More From The Rift: Collections
I mostly missed this weekend’s Rift beta event due to other obligations (and the fact that I had to catch a plane to Sweden early Sunday morning.) Still there are various things in the game that I haven’t talked about yet – one being the notion of collecting artifacts. Players will find a large variety of artifacts in the world which can be combined into sets and be handed in for a reward. Collecting things has a certain appeal to loads of players so a feature like that doesn’t seem all that stupid to put in. Alas, I feel that the implementation is severely lacking.
There are two ways to get artifacts in the game that I’ve seen so far. One is to pick them up from certain spots in the game world which either contain a specific artifact or have a selection of artifacts they can yield. These spots can be seen as small glittering lights in the world and are often hidden in non-trivial places. There are enough of these spots around that players will randomly stumble upon them, but they are rare enough to make finding one a somewhat interesting event.
The other way to get artifacts is to fight in rift events. Sometimes the rewards for those will contain items for you to collect. This way of acquisition usually accumulates to “do enough rift events in a certain area and you will complete your set.” A rather boring proposition.
No matter which way you are collecting the sets though, the big issue is that they are just not interesting enough to warrant attention – at least not in my eyes. There are so many different sets that it never occurred to me to try and complete a specific one – I would just go and pick up each artifact I could find and turn in any completed collections on my next trip to the capital city for the reward. After a short while I even stopped reading the descriptions (and names) of those items. I would just try to right click them and either they would go into a collection or I would throw them away (in case I found a duplicate).
There are two approaches to make collecting of pretty much anything interesting – rarity and interest. Completing collections (as far as I’ve seen so far in Rift) doesn’t make you feel special at all because there will be many people who already completed the very same collection and because there is no visible and interesting reward for doing so. Sure, the way things are there will still be completionists around who won’t sleep until they’ve found each and every artifact in a zone, but I suppose that most people will simply ignore them altogether.
Rift is hardly the first game to include a mechanic that allows players to collect sets of items, but usually (at least in the successful cases) these sets would do something other than simply reward some consumables and money. Collecting a set of Darkmoon cards in World of Warcraft rewards players with epic items and only certain ones are suited to certain players. It made sense for a healer in vanilla WoW to collect cards of the Beasts set in order to acquire the somewhat rare Darkmoon Card: Blue Dragon just as it made sense for a beginning barbarian in Diablo 2 to try and complete Sigon’s Complete Steel for a massive boost in early game fighting power. In either case, players would not only seek out specific items but also try to trade other players for them – also an integral part of collecting.
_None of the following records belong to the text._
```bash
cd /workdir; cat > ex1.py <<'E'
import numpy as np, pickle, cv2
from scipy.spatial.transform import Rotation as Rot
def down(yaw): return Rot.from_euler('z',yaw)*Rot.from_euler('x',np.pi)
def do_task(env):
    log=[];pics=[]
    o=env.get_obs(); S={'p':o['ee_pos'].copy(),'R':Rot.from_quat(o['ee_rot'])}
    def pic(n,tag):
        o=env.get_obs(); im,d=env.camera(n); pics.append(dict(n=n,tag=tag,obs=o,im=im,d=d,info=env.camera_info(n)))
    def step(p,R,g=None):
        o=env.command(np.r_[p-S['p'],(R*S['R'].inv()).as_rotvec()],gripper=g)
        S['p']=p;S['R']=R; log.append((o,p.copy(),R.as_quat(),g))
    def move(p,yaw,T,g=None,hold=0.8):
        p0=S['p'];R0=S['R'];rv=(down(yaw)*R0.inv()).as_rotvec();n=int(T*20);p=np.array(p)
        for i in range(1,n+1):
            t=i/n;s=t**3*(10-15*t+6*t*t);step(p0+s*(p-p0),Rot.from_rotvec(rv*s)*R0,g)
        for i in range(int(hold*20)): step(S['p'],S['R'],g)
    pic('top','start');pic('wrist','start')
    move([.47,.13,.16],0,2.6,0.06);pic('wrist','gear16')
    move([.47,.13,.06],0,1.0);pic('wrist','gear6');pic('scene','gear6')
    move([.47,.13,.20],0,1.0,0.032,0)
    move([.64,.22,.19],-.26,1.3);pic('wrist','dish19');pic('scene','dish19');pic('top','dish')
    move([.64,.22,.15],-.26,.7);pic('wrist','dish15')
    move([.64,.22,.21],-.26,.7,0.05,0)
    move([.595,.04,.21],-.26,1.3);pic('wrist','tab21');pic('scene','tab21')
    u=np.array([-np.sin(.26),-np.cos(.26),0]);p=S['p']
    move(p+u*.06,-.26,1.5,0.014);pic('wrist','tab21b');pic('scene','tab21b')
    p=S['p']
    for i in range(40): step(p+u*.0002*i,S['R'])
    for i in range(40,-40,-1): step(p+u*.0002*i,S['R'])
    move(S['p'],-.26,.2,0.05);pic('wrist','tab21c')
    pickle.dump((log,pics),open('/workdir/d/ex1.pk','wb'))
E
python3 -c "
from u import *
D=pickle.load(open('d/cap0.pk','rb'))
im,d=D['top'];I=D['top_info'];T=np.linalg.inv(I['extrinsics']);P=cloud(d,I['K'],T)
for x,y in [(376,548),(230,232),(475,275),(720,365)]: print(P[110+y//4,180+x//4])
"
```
Rift really offers no incentive to do any of these things, it just lets you pick up random stuff and turn it in for pretty much meaningless rewards. In order to fix their system with little effort (launch being close and all that) they’d have to come up with interesting individual rewards for the collections and give each one a very defined identity. Put a variety of wolf-themed artifacts in various wolf-dens, invent a special wolf or two to hunt for the most rare parts of the set and then reward players who complete the whole shebang with an amulet that allows them to turn into a wolf at night. Or something along those lines. Give players an interesting goal and a challenging way towards that goal and they will come.